The emergence of e-commerce platforms like Amazon has decentralized and democratized access to marketing, and Amazon has always portrayed itself as the platform of small mom-and-pop sellers, says Weigel. But at the same time, she says, with the traditional IP protection regime failing to adapt to the new and more muddied e-commerce environment, Amazon is leaving these small brands to fight for themselves.
As a result, Amazon sellers are simultaneously struggling to protect their IP and to avoid falling victim to IP trolling lawsuits. But Amazon has mostly shielded itself from the legal conundrum it creates. “When there’s a new regulation, ultimately it’s passed on to sellers, because Amazon ultimately is insulated from liability by the platform model, Section 230, by most existing liability laws, and so on,” says Weigel.
Of the 163 sellers sued by PopSockets in the airbag case, only six hired attorneys to defend themselves. Sun was the first. She decided from the beginning that she wouldn’t just pay for the settlement deal.
“I felt like someone slapped me in the face, and why should I cry, hand over my money, and say: ‘That’s a good slap. Please be gentle on me next?’” she says. The attorney she hired told her that defending herself and countersuing PopSockets could cost her as much as $60,000—almost the entire amount frozen in the Amazon account. “But I made up my mind. I told myself: I would not give up and hand this money over to the [plaintiff],” Sun says.
After she spent $20,000 and two months filing a countersuit, the plaintiff agreed to dismiss the restraining order on her Amazon accounts. A lengthy legal process followed in which each side needed to find evidence to support or deny the validity of the “airbag” trademark.
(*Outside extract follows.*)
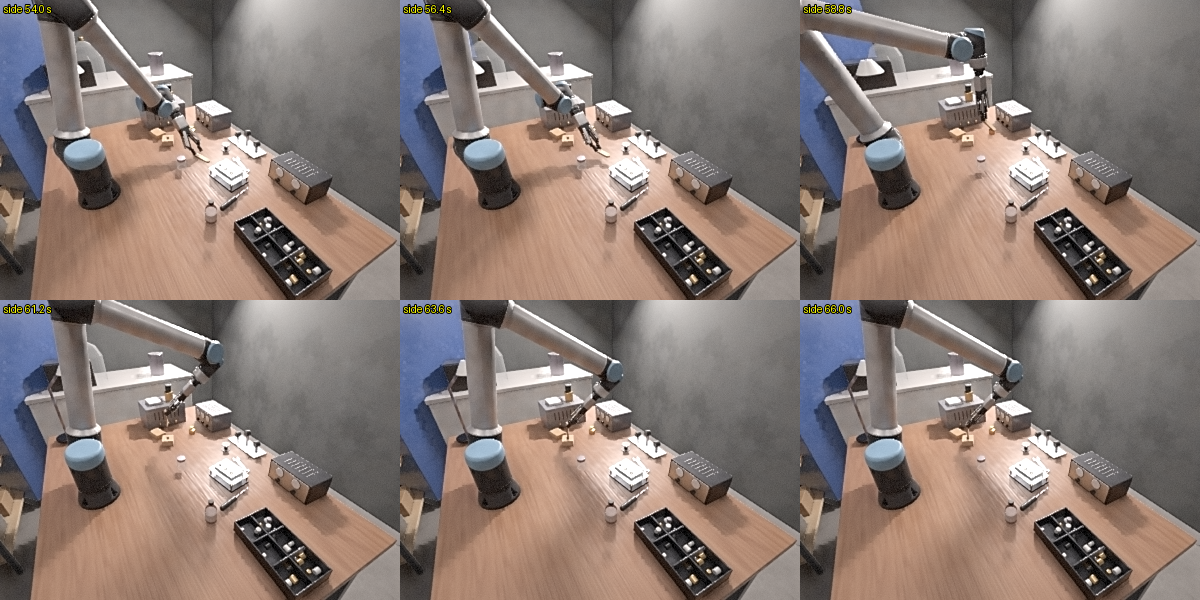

They eventually settled at the end of May for an undisclosed amount.
When Sun decided to appear in court, she tried to find other defendants to join her case and share the legal costs, but most of them chose to settle or abandon their accounts. “Not many people are like me,” she says. “If we could have stood up against these things together, they would know that we Chinese people are not so easy to take advantage of. And then they wouldn’t bully us so much.”
Correction: We updated the number of total Schedule A cases filed in the US in 2016 from 67 to 105 and the number of defendants in the airbag case from 164 to 163.